A screenshot showing the navigation of the dropdown arrow for the sparkling in the values section of the Visualizations pane
A screenshot of the edit sparkline drop-down selection in Power BI

This will open up an Edit sparkline window where you can make changes to the Y-axis, Summarization, or X-axis. After making changes, click OK.

A screenshot of the edit sparklines pane in Power BI

Formatting Sparklines in Power BI

Make sure you are selected on your table visualization with the sparklines. In the Visualizations pane, click the Format your visual button.

A screenshot of navigating the format your visual in the visualizations pane

After clicking that button, select Sparklines.

A screenshot of the visualizations format visual controls with the sparklines control outlined

After selecting Sparklines, you will have the option to change the chart type, data color, width of the line, and marker.

a screenshot of sparkline visual options to change the data color, chart type and width
  • Chart type: sparklines can be a line chart (first image below) or a column chart (second image)
A screenshot of the sparklines in the table visualization
The sparklines in the sales visualization example as a column chart
  • Data color: The color can be changed to whichever color you prefer. Currently, there is no option for conditional formatting of sparkline colors.
  • Width: You can adjust the thickness of the sparkline.

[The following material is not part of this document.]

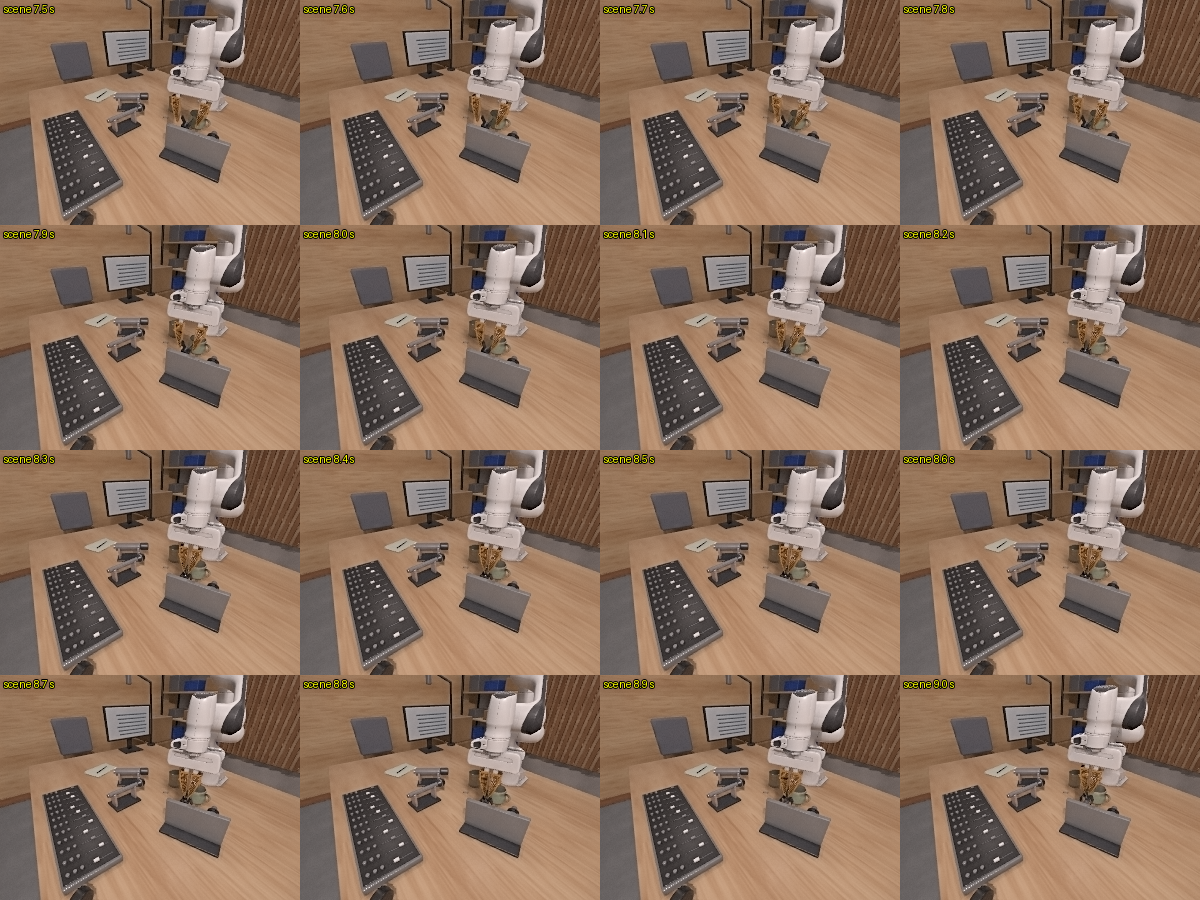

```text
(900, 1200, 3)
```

This option is only available if the sparkline is a line chart. 
  • Marker: You can add a marker to the sparkline to call out specific points of data. This option is only available if the sparkline is a line chart. Multiple markers can be added to the sparklines, like if you wanted to see the highest and lowest points for each Category (example below). Once a marker is added, you can change the color, type, and size of the marker. 
A screenshot of adding markers to sparklines
A screenshot of the visualization example showing sparklines with markers

Power BI Sparklines Pro Tips

  • Sparklines can only be used in table and matrix visualizations.
  • If you hover over the sparkline in the visualization, a tooltip will appear showing the minimum and maximum of the data points.
  • As noted above, sparklines allow for a maximum of 52 data points.
  • The maximum number of sparklines that can be in visualization is five, meaning you can have five different columns with sparklines.
  • The maximum number of columns in a matrix visualization with sparklines is 20.

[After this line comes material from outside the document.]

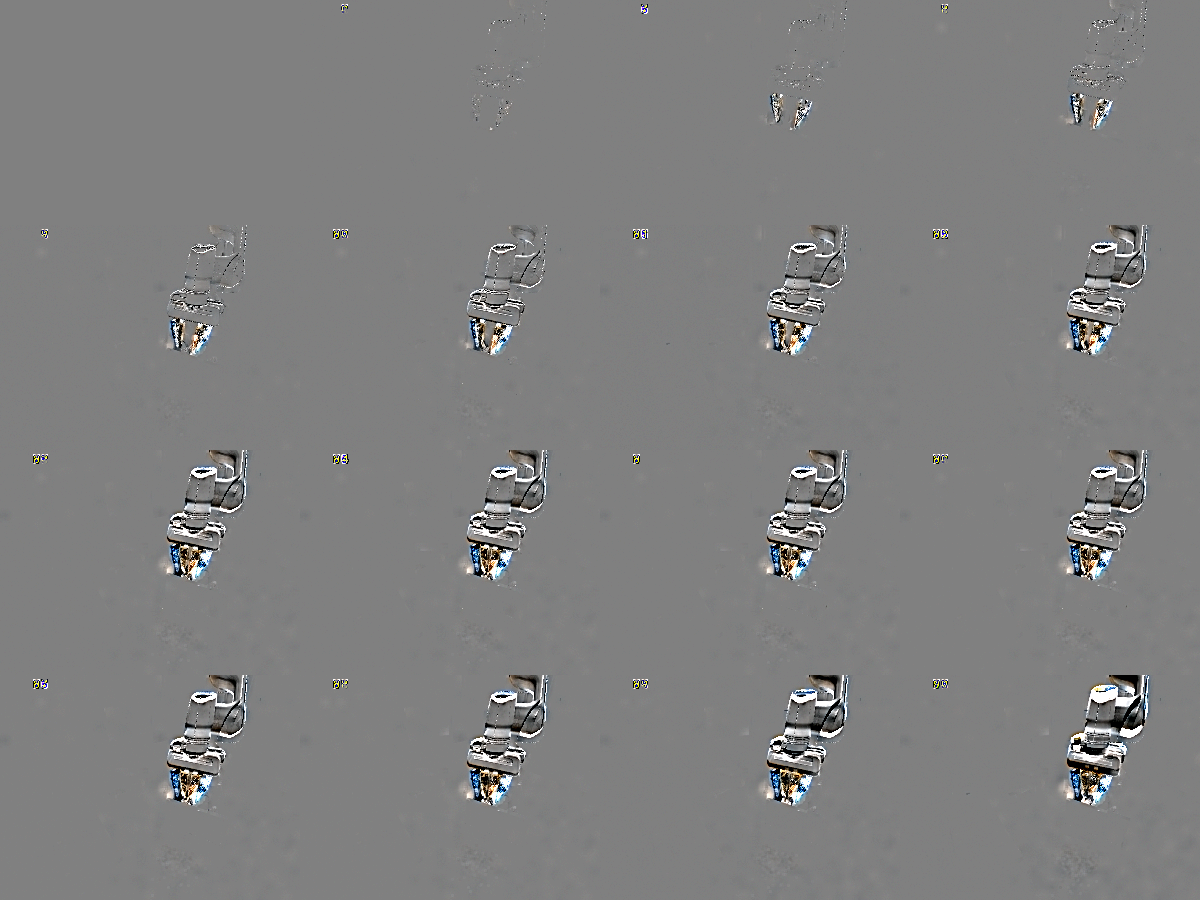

Alternative Option to Add a Sparkline

Make sure that you are selected on your table or matrix visualization. In the Insert tab of the Power BI Desktop ribbon, click Add a sparkline.

A screenshot of a Power BI navigation bar under the "insert" tab showing where the "add a sparkline" button is located

An Add a sparkline window will pop up. You will need to fill in each of the sections in the window, and then click Create.

A screenshot of the "add a sparkline" window in Power BI

Conclusion

Sparklines are a new feature in Power BI that gives users the ability to add useful insights and context to their table and matrix visualizations. It is now possible to have a table visualization and be able to see trends in the data without creating two separate visualizations. This tool will be extremely useful when building reports!

Interested in learning more about the data visualization tools in Power BI? Reach out to phData’s team of Power BI experts today to have all your questions answered!

FAQs

Using a sparkline is a good idea when you want to show general trends in the data over time. If you need to show more specific details in the data, then it would be better to create a separate visualization.

A sparkline is basically a condensed version of a line chart or column chart. Sparklines will not have titles, axes, or data labels while a line chart or column chart generally will. Line charts and column charts as standalone visualizations can provide more details than a sparkline.